The Credentialed Court starts by establishing just how different today’s Justices are from their predecessors. The book combines two massive empirical studies of every Justice’s background from John Jay to Amy Coney Barrett with short, readable bios of past greats to demonstrate that today’s Justices arrive on the Court with much narrower experiences than they once did. Today’s Justices have spent more time in elite academic settings (both as students and faculty) than any previous Courts. Every Justice but Barrett attended either Harvard or Yale Law School, and four of the Justices were tenured professors at prestigious law schools. They also spent more time as Federal Appellate Court Judges than any previous Courts.
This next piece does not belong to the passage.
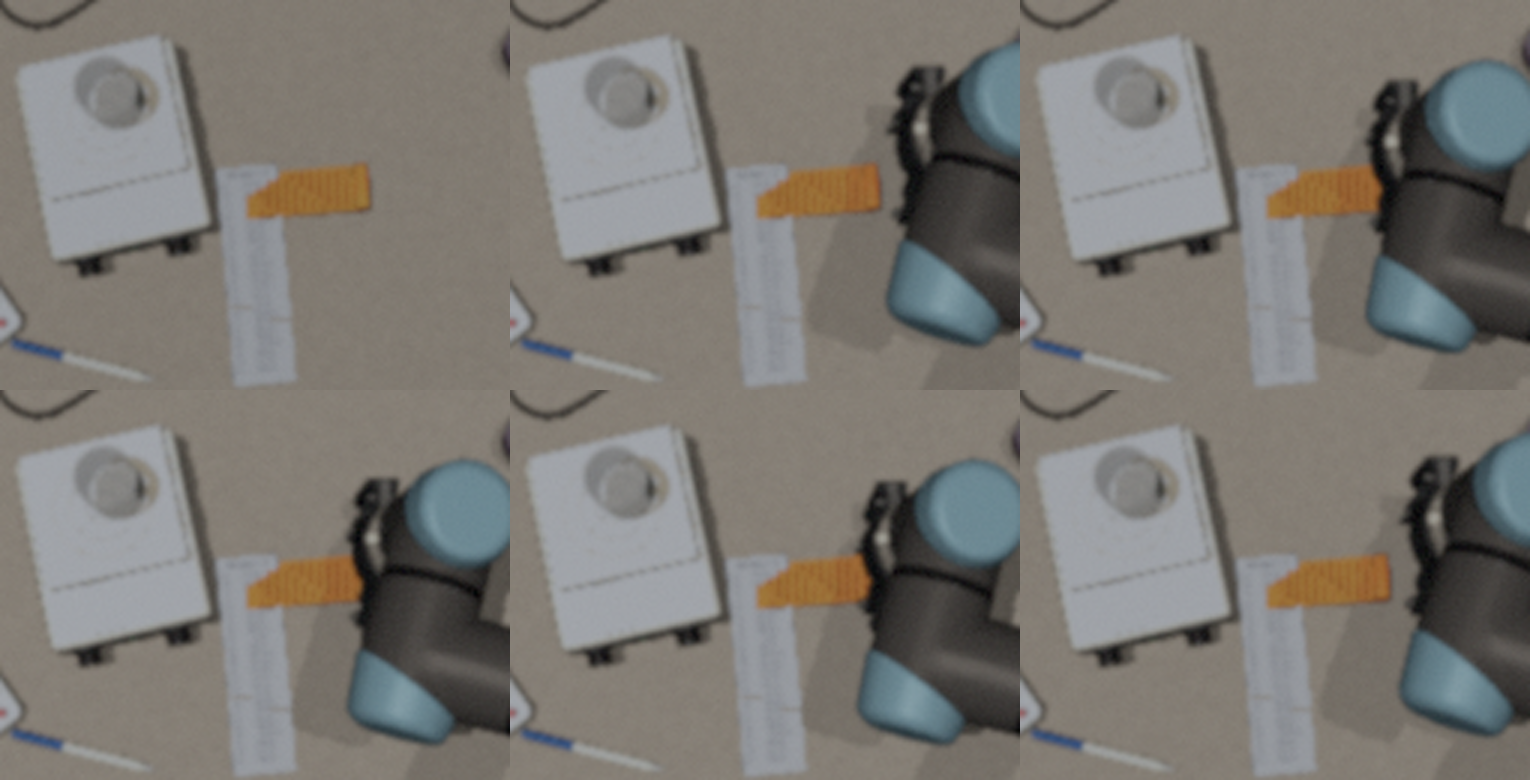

These two jobs (tenured law professor and appellate judge) share two critical components: both jobs are basically lifetime appointments that involve little or no contact with the public at large. The modern Supreme Court Justices have spent their lives in cloistered and elite settings, the polar opposite of past Justices.

The current Supreme Court is packed with a very specific type of person: type-A overachievers who have triumphed in a long tournament measuring academic and technical legal excellence. This Court desperately lacks individuals who reflect a different type of “merit.” The book examines the exceptional and varied lives of past greats from John Marshall to Thurgood Marshall and asks how many, if any, of these giants would be nominated today. The book argues against our current bookish and narrow version of meritocracy. Healthier societies offer multiple different routes to success and onto bodies like our Supreme Court.